The State of Equity and Inclusion at UC Berkeley

The State of Equity and Inclusion at UC Berkeley
Chancellor Tells of Campus Equity and Inclusion: the Good, The Bad, and the Ugly
Robert J. Birgeneau
The Daily Californian
3 March 2009

Some of you may know that I am a serious movie buff. Like you, chancellors also enjoy an occasional respite from their responsibilities and after physics, my favorite activity is watching movies. The awarding of the Best Picture Oscar to "Slumdog Millionaire" and Best Actor to Sean Penn reminded me once more that our society is yearning to become more inclusive and to see the marginalized succeed. The good news is that at Berkeley, we continue to be leaders for equity and inclusion and to work for the success of this noble ideal.

The joyous celebration of the inauguration of our nation's first black President that took place on Upper Sproul Plaza showed clearly that there is a great deal of good will for Berkeley to be a welcoming community that embraces everyone. Through the overwhelming turnout of some ten thousand students, faculty, staff and community members who came to Upper Sproul, we shared our principles of community and our happiness at this historic moment of change for America.
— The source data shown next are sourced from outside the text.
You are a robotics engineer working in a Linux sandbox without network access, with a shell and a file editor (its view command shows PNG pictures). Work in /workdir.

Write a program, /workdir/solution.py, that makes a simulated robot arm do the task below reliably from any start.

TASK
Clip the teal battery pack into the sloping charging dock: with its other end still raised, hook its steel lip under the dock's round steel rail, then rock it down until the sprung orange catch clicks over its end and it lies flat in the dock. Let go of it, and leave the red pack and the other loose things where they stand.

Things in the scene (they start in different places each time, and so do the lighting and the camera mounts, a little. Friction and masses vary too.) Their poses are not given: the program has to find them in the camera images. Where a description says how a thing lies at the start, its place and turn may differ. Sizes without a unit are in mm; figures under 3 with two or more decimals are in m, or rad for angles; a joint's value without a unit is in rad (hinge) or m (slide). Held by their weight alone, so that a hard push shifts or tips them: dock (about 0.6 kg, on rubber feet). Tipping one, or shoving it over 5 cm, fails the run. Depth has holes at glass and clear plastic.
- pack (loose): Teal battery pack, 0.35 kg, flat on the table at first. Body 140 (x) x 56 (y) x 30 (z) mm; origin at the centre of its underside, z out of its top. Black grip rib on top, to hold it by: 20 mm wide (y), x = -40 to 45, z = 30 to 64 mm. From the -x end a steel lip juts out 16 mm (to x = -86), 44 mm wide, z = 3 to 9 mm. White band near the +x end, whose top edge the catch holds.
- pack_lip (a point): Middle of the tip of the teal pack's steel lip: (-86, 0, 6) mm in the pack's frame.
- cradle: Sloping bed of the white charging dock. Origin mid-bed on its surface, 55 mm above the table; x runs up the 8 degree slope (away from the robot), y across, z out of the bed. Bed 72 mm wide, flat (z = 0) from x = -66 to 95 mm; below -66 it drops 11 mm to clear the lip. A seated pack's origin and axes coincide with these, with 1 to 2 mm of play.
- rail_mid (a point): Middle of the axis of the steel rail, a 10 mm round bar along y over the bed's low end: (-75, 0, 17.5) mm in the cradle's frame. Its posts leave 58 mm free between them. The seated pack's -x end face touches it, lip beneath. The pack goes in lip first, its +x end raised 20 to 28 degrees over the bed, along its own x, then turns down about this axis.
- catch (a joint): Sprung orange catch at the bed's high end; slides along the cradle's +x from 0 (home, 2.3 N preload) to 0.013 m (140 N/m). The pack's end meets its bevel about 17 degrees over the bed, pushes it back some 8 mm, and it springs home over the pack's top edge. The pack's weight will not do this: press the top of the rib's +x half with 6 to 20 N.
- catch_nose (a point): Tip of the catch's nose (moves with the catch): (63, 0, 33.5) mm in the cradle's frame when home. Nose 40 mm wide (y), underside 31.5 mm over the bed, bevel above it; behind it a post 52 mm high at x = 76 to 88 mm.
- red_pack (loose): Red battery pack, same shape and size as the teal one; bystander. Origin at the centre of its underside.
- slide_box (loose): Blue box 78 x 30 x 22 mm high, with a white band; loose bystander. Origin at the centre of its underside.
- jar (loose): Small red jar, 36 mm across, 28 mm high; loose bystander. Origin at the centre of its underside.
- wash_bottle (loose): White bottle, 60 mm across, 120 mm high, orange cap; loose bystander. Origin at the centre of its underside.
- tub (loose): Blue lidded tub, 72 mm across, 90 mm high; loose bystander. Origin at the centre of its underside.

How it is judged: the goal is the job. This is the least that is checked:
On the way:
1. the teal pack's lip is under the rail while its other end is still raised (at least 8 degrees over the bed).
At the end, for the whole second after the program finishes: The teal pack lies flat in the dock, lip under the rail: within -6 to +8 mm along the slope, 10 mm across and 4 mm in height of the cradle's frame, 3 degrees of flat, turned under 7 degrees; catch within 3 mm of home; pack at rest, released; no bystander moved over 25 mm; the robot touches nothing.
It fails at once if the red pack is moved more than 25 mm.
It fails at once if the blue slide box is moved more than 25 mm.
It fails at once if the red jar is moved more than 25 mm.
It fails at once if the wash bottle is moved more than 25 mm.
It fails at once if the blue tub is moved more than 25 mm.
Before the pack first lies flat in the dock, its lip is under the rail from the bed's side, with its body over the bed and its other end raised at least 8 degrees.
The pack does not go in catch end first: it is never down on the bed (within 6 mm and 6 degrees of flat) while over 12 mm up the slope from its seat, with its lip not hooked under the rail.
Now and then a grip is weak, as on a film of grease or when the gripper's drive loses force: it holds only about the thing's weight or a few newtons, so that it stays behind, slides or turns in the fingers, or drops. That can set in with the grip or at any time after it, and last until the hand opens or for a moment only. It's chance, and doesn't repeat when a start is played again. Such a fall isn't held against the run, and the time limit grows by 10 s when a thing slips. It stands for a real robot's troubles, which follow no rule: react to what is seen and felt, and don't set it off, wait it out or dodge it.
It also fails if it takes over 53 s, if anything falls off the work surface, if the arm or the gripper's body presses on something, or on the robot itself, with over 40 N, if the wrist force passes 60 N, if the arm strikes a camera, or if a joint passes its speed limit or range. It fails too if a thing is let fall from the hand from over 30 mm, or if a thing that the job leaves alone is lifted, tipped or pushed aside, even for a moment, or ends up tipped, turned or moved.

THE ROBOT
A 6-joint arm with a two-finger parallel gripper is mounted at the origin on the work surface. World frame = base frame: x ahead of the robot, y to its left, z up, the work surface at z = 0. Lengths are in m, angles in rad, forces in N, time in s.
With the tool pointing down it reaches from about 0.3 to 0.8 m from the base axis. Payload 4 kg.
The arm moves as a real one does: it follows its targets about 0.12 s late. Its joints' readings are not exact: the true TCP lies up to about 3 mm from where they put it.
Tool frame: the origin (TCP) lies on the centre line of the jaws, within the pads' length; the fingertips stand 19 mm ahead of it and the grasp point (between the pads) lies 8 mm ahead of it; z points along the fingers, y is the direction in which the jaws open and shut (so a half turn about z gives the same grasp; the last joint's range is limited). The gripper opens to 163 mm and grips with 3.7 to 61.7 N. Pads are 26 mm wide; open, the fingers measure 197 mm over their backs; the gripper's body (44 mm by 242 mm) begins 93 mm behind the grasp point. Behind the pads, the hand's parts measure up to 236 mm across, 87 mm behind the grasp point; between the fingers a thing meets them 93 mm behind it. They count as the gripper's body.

We continue to make good progress on many fronts. The portfolio of the Vice-Chancellor for Equity and Inclusion, created some eighteen months ago, is now well launched. Vice-Chancellor Gibor Basri has been preparing a ten-year strategic plan for equity and inclusion, which he will soon release to the campus. We have created a multicultural center that is operating well in the Martin Luther King Jr. Student Union, with a commitment to finding a permanent home in plans for a revitalized Lower Sproul Plaza. Our recent faculty hires show a marked increase in the number of underrepresented minority and women faculty hired. As we increase staff development opportunities and create career paths, this will help our underrepresented minority staff advance in their careers. The increase in funding for Pell Grants announced in the recently passed federal stimulus package will be especially helpful to our underrepresented minority students. All this is good news.

Sadly, the bad news is that we still have a long way to go to call ourselves a truly inclusive community that extends equal rights to all. There have been a number of troubling incidents on campus. This fall, in a story also reported by The Daily Californian, racist comments were made by a member of the crew team in the presence of a black intercollegiate athlete. These comments were followed by inappropriate retaliation. Anti-Semitic and anti-Muslim graffiti have appeared on and near campus and conflicts between pro-Palestinian and pro-Israeli activists have continued to mar relations among our students.

The passage of Proposition 8 has left our LGBTQ community without the full rights granted to other citizens under our nation's Constitution. Our undocumented students still have no pathway to citizenship. Gay students have reported that they continue to be subjected to crude, homophobic insults, on and off campus. Although the Oscar Grant incident is not directly related to the campus, many members of our campus community, especially our students, have been deeply disturbed by the death of this young African American at the hands of a BART police officer.

Most recently, there have been scurrilous attacks with outright misrepresentation of facts by print media, bloggers and even some of our own faculty and staff against Associate Chancellor Linda Williams, the first African-American woman to serve on the Chancellor's Cabinet in Berkeley's 141-year history. Discouragingly, this is moving us in the direction of another recent Oscar-winning movie, "Crash." Many members of our African-American community are rightly outraged by the media harassment of a successful and accomplished black woman and see these actions as creating a chilling climate for all African-Americans on campus.

In spite of these setbacks for equity and inclusion, I am by nature an optimist and confident that our yearning for a more inclusive and equitable society will prevail. Berkeley has always been motivated by serving the public good and I can see no higher ideal than working for equity and inclusion for all. Perhaps, some day, the fruits of our efforts for a more just society will too be the subject of an Oscar-winning movie.